Importante è anche considerare le diversi fasi delle distruzioni dell’arte come mezzi di
comunicazione, anche perché il materiale di cui fanno uso i distruttori sono loro stessi strumenti di
espressione e comunicazione.
È quindi possibile osservare distinzioni e sfumature in ogni evento distruttivo: i motivi di
aggressione (che possono essere espliciti o impliciti, oppure di natura ideologica o privata), gli
scopi, gli assalitori (che hanno agito individualmente o in collettività, che si fanno conoscere o
rimangono anonimi, che detengono o no diversi tipi di potere o autorità), le loro azioni (più o meno
violente e distruttive, dirette o indirette, visibili o clandestine, legali o illegali), gli obiettivi (di
proprietà pubblica o privata, giudicati attraenti o “offensivi”, riconosciuti come arte o non,
autonomi o associati a certi gruppi o valori), i contesti (variamente accessibili e permanentemente
dedicati all’esposizione di arte e non solo), nella loro diversità consentono di dare un’immensa
visione del fenomeno, che assume molteplici significati a seconda dell’ottica considerata per
analizzare le vicende.
La tesi è una composizione di diversi capitoli che indaga il fenomeno d’insieme consacrato
alle aggressioni dirette contro opere d’arte nell’epoca contemporanea, esplorando i motivi di questi
atti e descrivendo casi d’iconoclastia e di vandalismo avvenuti in un arco di tempo che va dal XX
secolo sino ai giorni nostri e che coinvolgono diversi Paesi del Mondo.

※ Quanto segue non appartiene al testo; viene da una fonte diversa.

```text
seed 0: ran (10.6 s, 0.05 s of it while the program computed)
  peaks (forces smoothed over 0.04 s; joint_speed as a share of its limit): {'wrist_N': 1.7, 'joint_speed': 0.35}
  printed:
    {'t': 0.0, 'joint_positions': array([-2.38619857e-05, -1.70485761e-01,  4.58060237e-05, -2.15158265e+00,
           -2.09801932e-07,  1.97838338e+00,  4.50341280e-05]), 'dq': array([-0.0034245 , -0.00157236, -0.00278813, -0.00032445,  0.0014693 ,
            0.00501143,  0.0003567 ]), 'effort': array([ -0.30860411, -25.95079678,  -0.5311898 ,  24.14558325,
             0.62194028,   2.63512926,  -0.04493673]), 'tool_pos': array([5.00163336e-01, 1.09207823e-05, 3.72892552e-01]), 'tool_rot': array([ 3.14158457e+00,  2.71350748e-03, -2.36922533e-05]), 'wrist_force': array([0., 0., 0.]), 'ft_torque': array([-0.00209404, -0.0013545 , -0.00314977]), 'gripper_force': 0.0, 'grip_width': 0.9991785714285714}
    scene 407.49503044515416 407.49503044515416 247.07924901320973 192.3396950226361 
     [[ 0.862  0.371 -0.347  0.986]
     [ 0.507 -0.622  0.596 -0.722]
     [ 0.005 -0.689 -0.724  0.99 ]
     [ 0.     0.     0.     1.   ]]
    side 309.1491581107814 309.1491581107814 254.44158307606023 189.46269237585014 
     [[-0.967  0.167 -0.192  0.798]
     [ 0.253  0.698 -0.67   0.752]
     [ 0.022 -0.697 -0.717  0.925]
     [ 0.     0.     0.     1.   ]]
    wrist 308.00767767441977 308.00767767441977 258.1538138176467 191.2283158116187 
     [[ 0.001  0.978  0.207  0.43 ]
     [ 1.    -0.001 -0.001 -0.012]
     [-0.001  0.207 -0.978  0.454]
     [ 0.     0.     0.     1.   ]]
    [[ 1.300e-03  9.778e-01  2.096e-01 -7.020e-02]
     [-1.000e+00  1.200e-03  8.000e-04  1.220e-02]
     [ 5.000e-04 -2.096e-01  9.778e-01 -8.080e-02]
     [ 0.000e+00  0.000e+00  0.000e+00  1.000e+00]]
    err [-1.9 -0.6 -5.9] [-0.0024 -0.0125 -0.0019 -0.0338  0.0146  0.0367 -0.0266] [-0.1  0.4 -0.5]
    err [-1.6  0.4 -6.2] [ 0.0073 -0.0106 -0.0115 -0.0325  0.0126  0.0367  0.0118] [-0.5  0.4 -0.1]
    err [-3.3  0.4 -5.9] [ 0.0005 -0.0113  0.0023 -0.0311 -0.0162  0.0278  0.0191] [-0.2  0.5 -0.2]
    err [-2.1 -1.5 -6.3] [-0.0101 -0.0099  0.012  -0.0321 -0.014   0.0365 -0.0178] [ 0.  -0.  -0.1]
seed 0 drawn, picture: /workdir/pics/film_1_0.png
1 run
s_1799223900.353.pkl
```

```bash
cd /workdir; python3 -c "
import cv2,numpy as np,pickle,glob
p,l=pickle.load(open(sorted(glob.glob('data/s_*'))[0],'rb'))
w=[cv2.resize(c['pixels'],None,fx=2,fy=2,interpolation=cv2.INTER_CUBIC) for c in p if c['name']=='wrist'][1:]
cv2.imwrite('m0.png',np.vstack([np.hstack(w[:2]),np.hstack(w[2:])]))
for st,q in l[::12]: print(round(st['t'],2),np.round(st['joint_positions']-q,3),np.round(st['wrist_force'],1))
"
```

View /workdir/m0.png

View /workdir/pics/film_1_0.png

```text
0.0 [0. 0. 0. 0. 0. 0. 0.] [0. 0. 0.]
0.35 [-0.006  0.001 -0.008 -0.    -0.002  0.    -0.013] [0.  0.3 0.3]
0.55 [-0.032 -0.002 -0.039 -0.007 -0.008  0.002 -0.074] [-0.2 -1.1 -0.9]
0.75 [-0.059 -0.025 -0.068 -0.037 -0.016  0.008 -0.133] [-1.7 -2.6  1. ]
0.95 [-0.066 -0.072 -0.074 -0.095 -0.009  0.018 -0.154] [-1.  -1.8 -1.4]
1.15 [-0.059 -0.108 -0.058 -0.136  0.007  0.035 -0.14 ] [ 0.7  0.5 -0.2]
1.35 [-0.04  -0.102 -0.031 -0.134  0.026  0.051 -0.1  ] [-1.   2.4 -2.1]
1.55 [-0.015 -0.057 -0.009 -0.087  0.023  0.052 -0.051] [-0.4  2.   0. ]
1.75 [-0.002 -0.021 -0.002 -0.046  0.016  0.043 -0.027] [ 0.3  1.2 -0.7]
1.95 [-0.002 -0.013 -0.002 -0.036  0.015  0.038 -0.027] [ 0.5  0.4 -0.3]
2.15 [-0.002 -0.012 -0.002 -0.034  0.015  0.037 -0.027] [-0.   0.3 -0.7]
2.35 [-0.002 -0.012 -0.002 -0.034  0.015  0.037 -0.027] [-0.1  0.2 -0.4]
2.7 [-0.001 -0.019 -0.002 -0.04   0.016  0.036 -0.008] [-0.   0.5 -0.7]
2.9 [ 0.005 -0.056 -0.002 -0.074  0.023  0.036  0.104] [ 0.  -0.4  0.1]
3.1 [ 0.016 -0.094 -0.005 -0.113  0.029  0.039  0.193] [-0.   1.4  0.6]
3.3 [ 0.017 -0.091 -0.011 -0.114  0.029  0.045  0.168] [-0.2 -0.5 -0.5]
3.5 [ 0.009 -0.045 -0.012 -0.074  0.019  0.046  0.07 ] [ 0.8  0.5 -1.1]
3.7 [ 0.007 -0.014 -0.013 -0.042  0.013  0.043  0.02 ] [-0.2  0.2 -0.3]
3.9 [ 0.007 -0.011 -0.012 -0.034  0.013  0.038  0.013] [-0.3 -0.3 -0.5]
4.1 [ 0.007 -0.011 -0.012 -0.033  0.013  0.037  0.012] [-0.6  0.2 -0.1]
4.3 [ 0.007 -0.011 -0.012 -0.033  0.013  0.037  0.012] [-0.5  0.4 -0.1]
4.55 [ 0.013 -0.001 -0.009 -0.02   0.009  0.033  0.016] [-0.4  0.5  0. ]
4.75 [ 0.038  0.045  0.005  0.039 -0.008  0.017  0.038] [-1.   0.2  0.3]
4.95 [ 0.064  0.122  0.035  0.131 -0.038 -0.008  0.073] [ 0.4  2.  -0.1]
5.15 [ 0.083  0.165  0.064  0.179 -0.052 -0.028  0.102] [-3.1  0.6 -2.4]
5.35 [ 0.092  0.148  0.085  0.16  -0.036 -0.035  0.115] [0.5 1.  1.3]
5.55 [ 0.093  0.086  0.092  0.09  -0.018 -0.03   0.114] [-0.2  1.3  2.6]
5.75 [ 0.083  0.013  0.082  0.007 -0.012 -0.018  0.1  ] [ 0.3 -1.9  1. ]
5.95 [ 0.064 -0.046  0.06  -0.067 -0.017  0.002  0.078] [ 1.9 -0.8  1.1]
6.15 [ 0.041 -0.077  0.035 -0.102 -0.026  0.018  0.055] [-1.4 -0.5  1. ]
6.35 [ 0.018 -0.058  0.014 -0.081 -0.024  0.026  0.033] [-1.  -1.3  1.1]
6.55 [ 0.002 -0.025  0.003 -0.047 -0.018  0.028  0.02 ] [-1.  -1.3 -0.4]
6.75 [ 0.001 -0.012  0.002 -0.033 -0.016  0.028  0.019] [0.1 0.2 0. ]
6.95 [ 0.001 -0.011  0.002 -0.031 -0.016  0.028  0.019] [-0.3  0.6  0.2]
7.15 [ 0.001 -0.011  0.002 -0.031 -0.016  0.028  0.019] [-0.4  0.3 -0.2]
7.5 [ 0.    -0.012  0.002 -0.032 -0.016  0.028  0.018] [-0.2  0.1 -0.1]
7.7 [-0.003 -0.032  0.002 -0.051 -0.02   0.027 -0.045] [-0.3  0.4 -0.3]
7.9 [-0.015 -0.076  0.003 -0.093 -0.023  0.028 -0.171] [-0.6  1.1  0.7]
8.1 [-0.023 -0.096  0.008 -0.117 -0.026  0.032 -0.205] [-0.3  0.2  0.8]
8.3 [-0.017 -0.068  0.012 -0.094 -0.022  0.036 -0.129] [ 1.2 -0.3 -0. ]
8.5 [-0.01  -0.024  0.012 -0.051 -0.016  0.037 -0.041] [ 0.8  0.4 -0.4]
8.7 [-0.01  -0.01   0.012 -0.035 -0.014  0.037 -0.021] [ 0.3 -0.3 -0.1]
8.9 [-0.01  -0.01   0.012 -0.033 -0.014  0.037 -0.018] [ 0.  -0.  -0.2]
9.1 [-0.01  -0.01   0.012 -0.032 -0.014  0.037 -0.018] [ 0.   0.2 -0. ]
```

Il I capitolo è destinato alle investigazioni e discussioni del vandalismo dalle diverse
prospettive – criminologa, sociologica e psicologica –, in cui un numero ampio di autori, ha rilevato
diverse categorie nella distruzione di opere d’arte. Nel corso della tesi, si porrà l’accento sulla
vastità di variabili che entrano in gioco nei gesti distruttivi conducendo studiosi e critici a una
molteplicità di interpretazioni, che danno un’idea della varietà di significati che possono assumere i
danni ad opere artistiche. Verranno descritte le diverse motivazioni e metodologie degli atti
distruttivi contro opere d’arte, con risvolti a volte sorprendenti e anche curiosi: uno sfregio può
rappresentare una violazione “carnale” della persona raffigurata, mentre un gesto distruttore può
essere causato per ideologie politiche o di propaganda, o più semplicemente per motivi di protesta.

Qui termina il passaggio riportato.